Thursday, June 4, 2009



Angelo R. Mozilo is the son of a Bronx butcher. He received a Bachelor of Science degree from Fordham University in 1960 and holds an honorary Doctor of Laws degree from Pepperdine University.

In 1978 he and his former mentor David S. Loeb, who had already started a mortgage lending company, founded Countrywide Credit Industries in New York. They later moved the headquarters to Calabasas, California in Los Angeles County. Mozilo and Loeb also cofounded IndyMac Bank, which was founded as Countrywide Mortgage Investment, before being spun off as an independent bank in 1997. IndyMac collapsed and was seized by federal regulators on July 11, 2008.

Since Countrywide was listed on the NYSE in 1984, Mozilo has sold $406 million worth of its stock, mostly obtained through stock option grants. $129 million of this was realized in the 12 months ending August 2007.
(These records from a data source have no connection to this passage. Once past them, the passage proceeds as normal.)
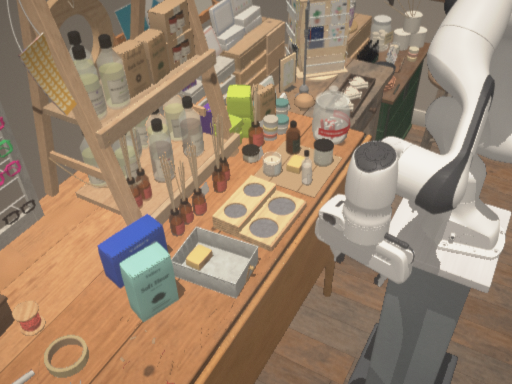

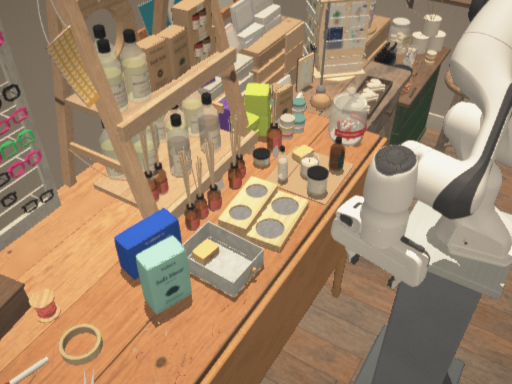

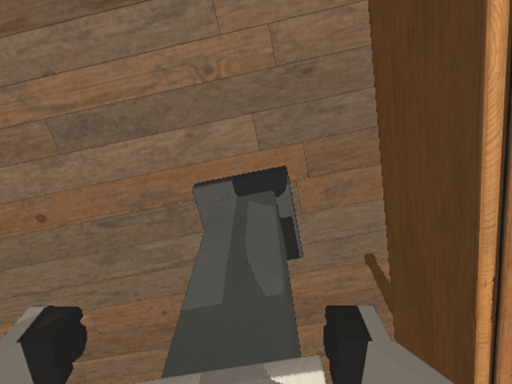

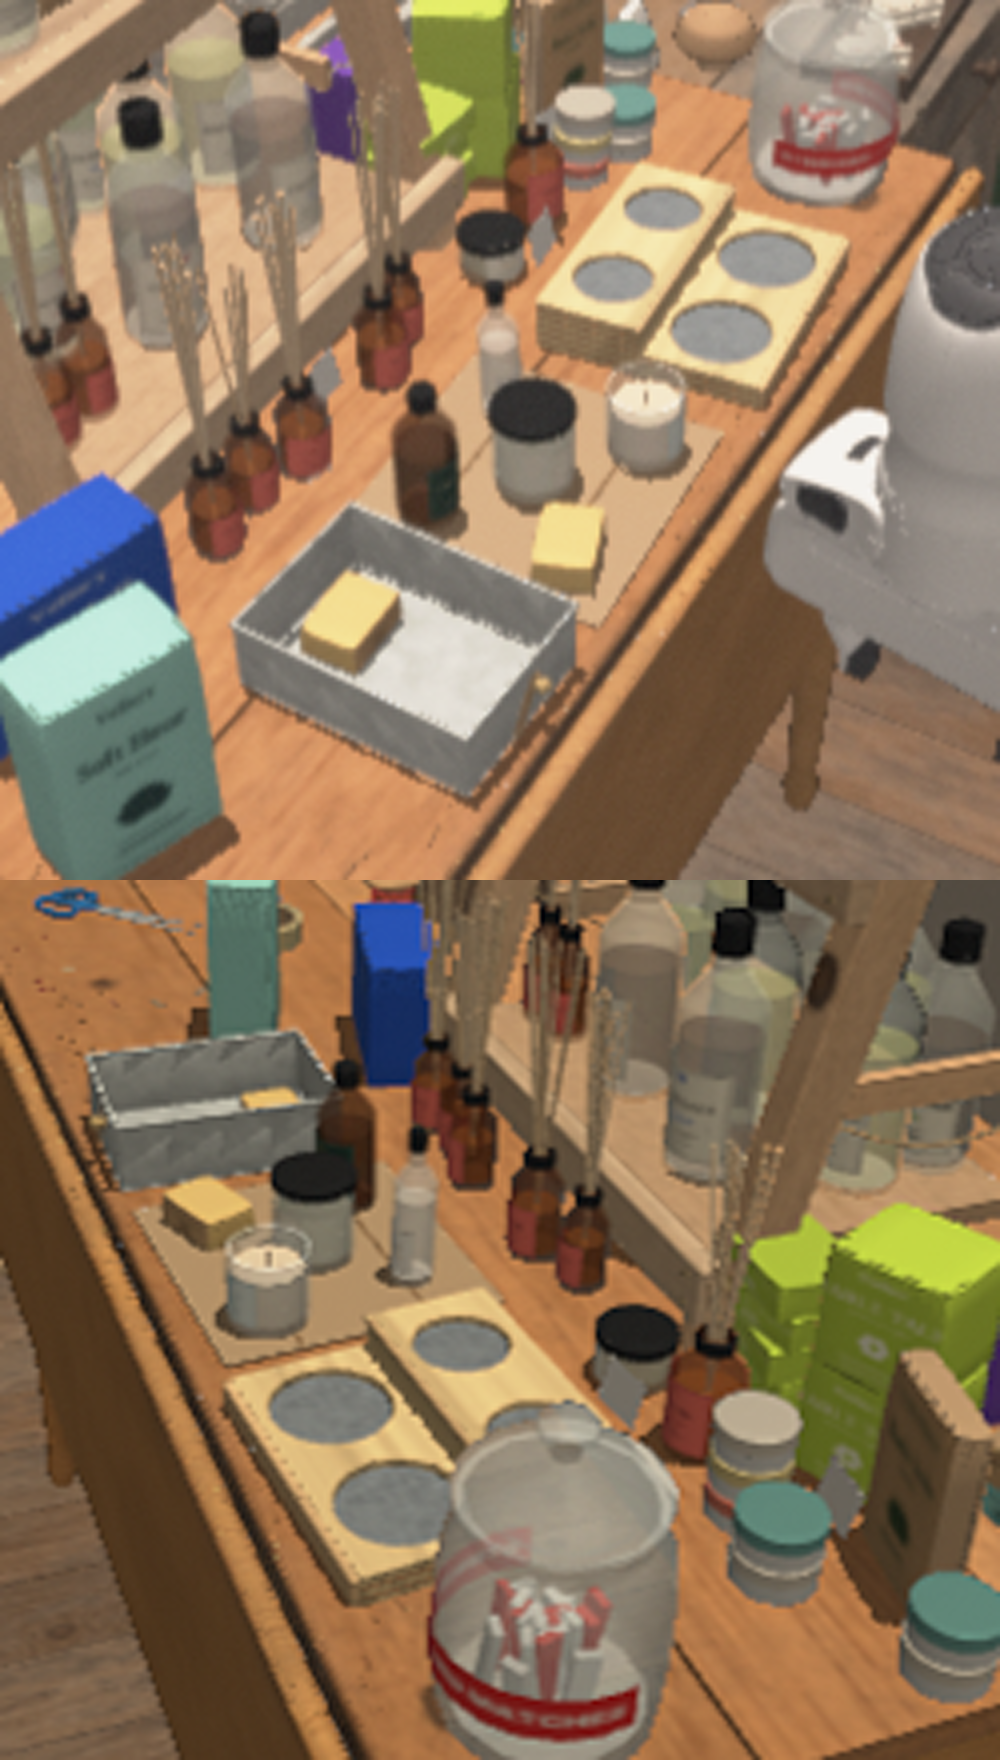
Perhaps more than any single individual, Mozilo has come to symbolize, and bear the blame for, the subprime mortgage crisis. In a New York Times feature on October 20, 2008, Henry G. Cisneros, a former HUD chairman and member of the Countrywide board of directors, describes Mr. Mozilo as “sick with stress — the final chapter of his life is the infamy that’s been brought on him, or that he brought on himself.” CNN named Mozilo as one of the "Ten Most Wanted: Culprits" of the 2008 financial collapse in the United States.